Setting up Blazor Development Environment – Prerequisites
.NET Core SDK 3.1.300 or later (* Very Important * ) . Get it from here.
PS, .NET Core 3.1.300+ includes Blazor WebAssembly Template as well.
- Visual Studio 2019 ( You can check out my Installation Guide of Visual Studio 2019 Community which is completely Free to use.) Make sure that ASP.NET and web development workload is installed.
- Visual Studio Code. Get it here.
- Also, .NET CLI
Tech Stack Knowledge.
- C# ( a bit more than the basics )
First 2 Blazor Applications
Let’s jump in the world of Blazor by exploring 2 of it’s hosting models. Open up Visual Studio, and create a new project. Search for Blazor App.
We will be creating both the Hosting Models of Blazor in the same Solution for demonstration purpose. Let’s start by building the Server Model first.
Select the Server App with .NET Core 3.1 and continue. This will create the Server Project for you.
You can see that our Server Project is created.
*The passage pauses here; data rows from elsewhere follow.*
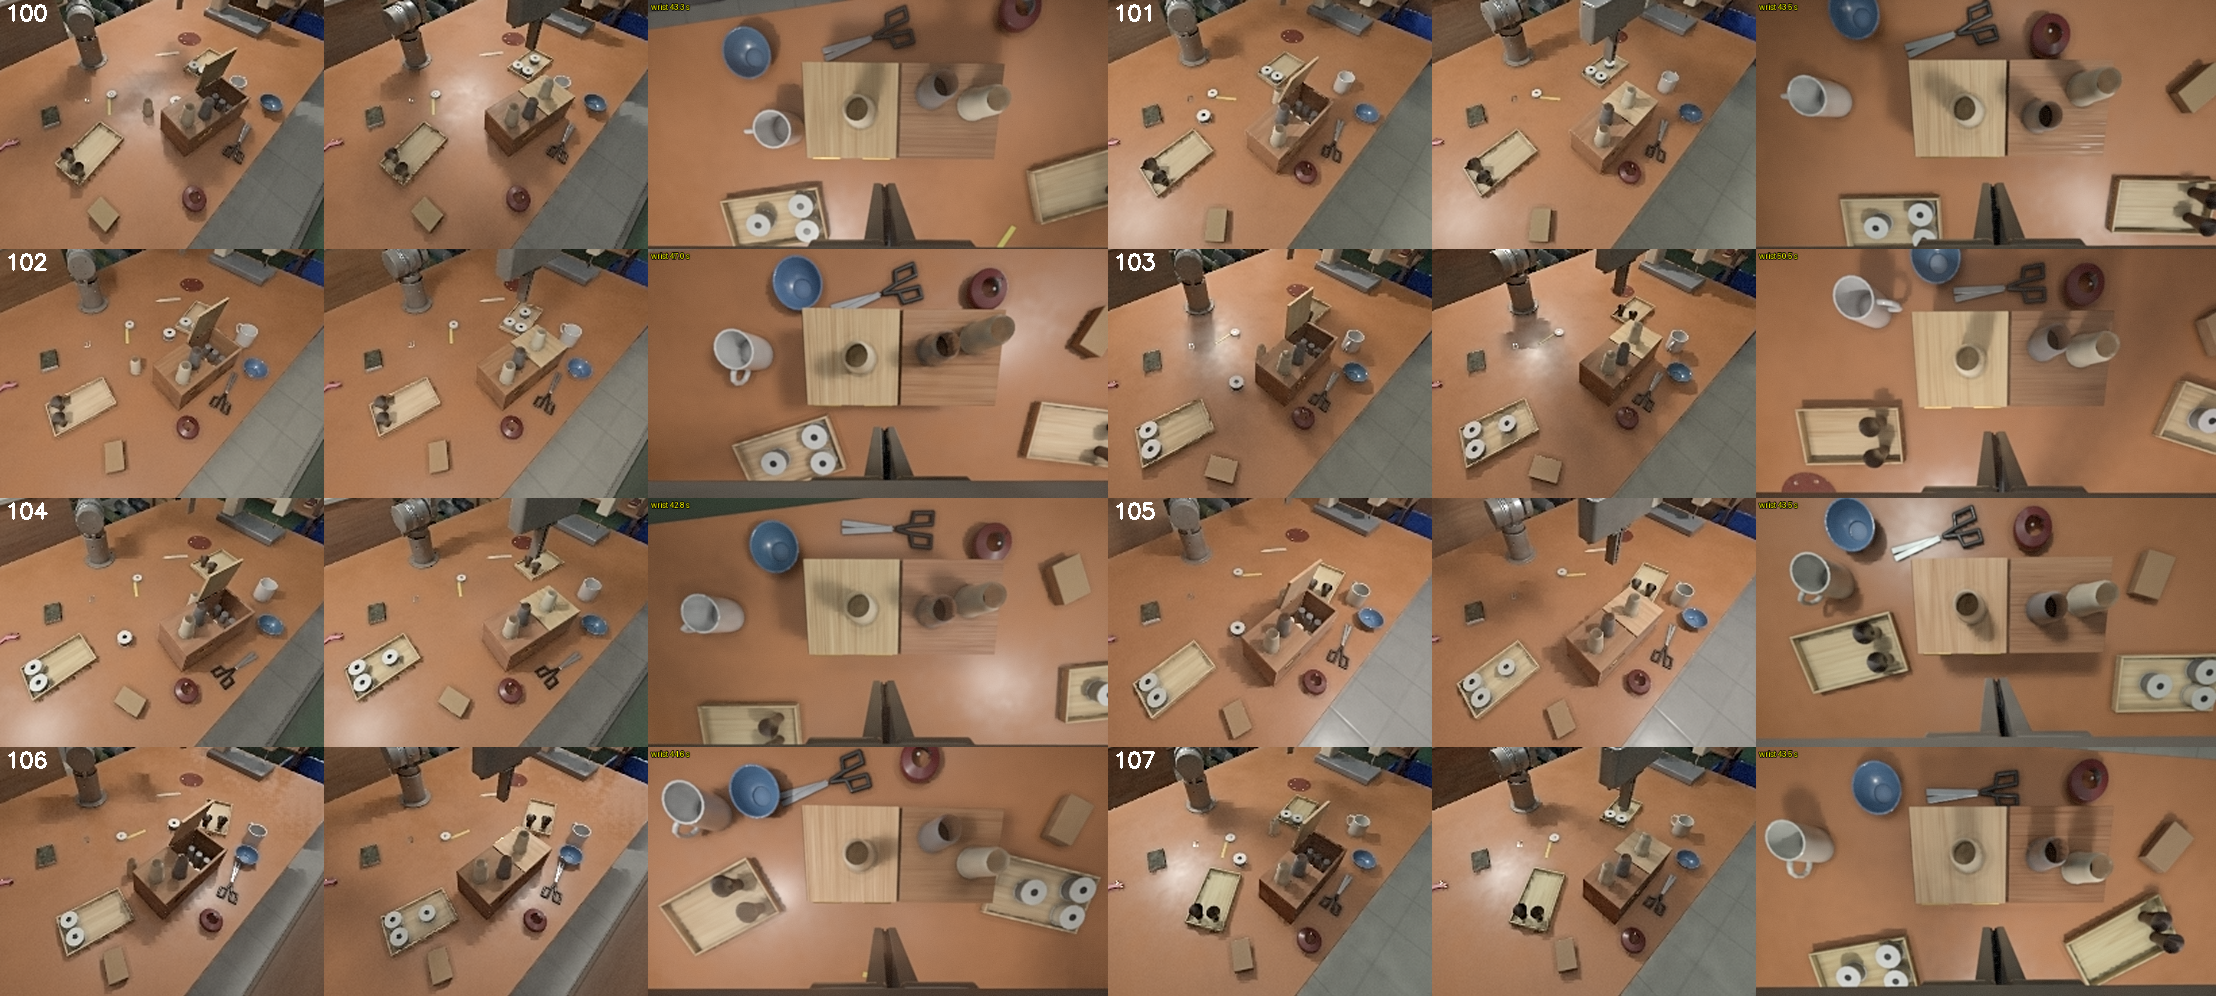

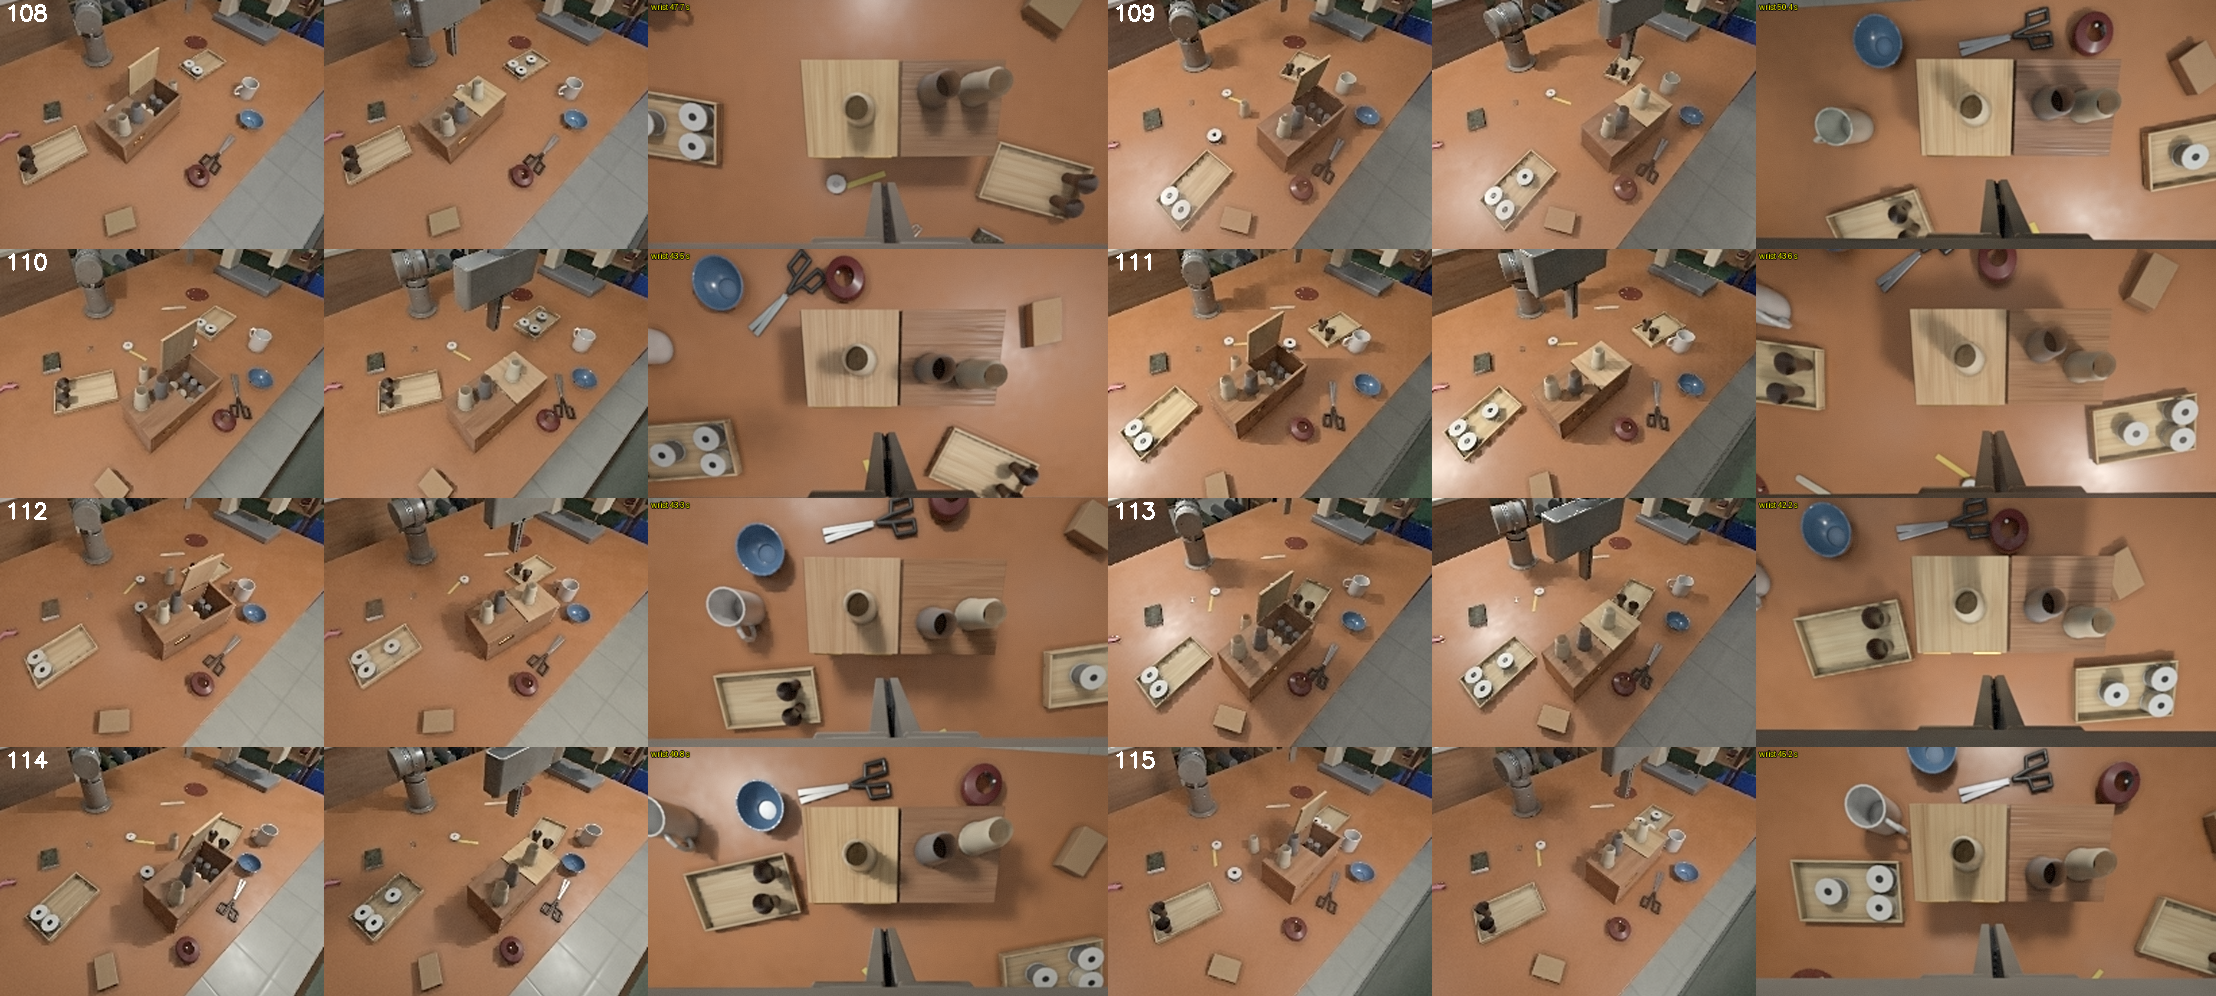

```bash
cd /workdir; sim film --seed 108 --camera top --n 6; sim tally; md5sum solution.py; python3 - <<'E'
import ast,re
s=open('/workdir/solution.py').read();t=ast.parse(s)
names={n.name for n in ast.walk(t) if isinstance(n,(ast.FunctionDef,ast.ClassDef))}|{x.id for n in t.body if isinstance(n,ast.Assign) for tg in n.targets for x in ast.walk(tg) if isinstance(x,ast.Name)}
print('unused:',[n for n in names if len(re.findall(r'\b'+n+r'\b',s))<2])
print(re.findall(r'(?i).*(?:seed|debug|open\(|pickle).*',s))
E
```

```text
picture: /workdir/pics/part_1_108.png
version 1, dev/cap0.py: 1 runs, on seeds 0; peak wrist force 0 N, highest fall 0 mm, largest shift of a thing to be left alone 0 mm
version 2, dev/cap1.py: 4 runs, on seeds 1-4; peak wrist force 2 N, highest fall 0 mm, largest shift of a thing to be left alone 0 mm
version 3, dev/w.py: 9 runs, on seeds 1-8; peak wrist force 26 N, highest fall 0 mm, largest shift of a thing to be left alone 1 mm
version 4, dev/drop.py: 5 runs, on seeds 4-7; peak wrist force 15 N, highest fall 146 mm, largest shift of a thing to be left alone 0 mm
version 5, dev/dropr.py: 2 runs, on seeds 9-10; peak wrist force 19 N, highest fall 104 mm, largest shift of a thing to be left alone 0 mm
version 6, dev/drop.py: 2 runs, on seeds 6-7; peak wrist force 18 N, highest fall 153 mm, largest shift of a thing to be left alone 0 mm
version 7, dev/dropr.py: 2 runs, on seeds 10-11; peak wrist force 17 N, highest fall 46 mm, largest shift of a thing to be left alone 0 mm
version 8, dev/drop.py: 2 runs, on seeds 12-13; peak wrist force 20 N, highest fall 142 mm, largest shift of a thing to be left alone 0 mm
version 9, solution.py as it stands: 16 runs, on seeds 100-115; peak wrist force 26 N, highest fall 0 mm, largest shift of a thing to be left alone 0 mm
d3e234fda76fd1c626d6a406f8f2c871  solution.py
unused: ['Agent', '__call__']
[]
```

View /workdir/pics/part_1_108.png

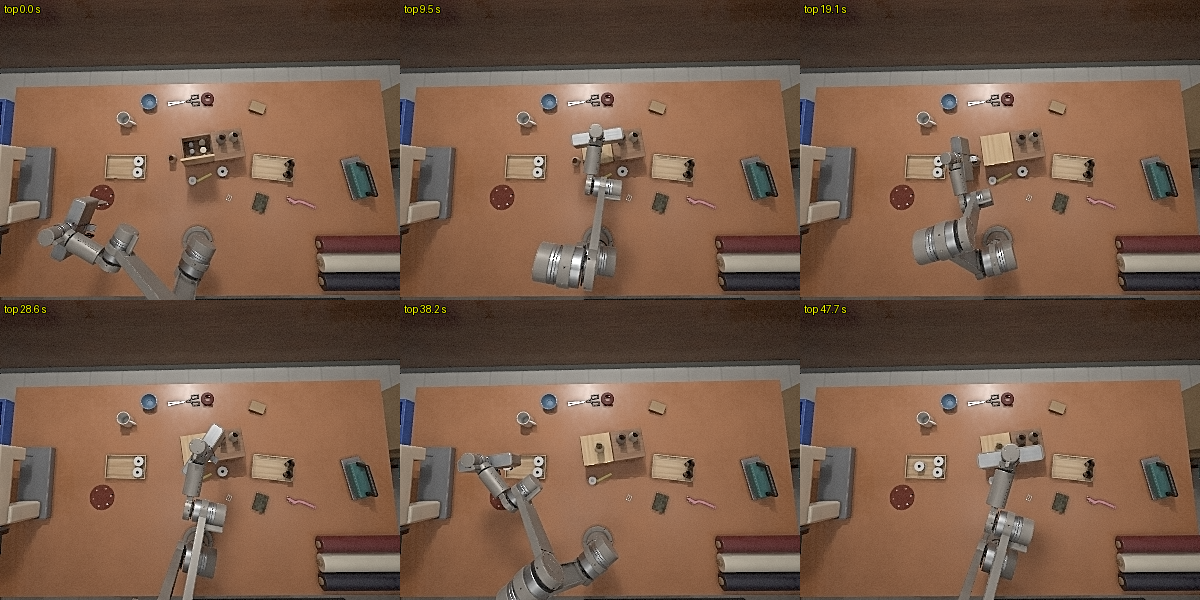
As mentioned before, let’s add the WebAssembly Project too. Right Click on the solution and select Add-> New Project.
Now both the Blazor Applications are generated. Let’s build the solution and run both the applications.
Congrats! You are now able to run the Future of Microsoft right on to your machine 😀 You can see that there is not much difference in the starter templates provided by Microsoft for both these types of models. Let’s discuss the differences.
Blazor Server vs Blazor WebAssembly
|Blazor Server||Blazor WebAssmebly|
|+ Does not download the Entire Application to the Client Browser. Hence faster for every request.||– Loads the entire application into the Client Browser. The First Request will always be slow. From the Second request, the application will be much faster since it will be cached by the browser.|
|+ Highly Secure since the DLLs are not accessible by the client.||– Security may be a concern if the architecture is weak.|
|– Needs an ASP.NET Server to be available and active 24*7||+ More of a serverless model. Relies on the Client Browser only.|
|– The overall performance might be slower than the Client Model because every request will need a round trip from and to the server.||+ Better Overall performance.|
|– Scaling the application will be costly.||+ Since it is a serverless approach, scaling is not an issue.|
That’s it for the first part of my Blazor Blog Series. We have now gained quite a lot of knowledge about Blazor and the solution that is provided. We will build upon this knowledge to become experts in this Stack. To get notified about upcoming guides on Blazor, subscribe to my newsletter (You can find the form down at the bottom of this page). Thanks!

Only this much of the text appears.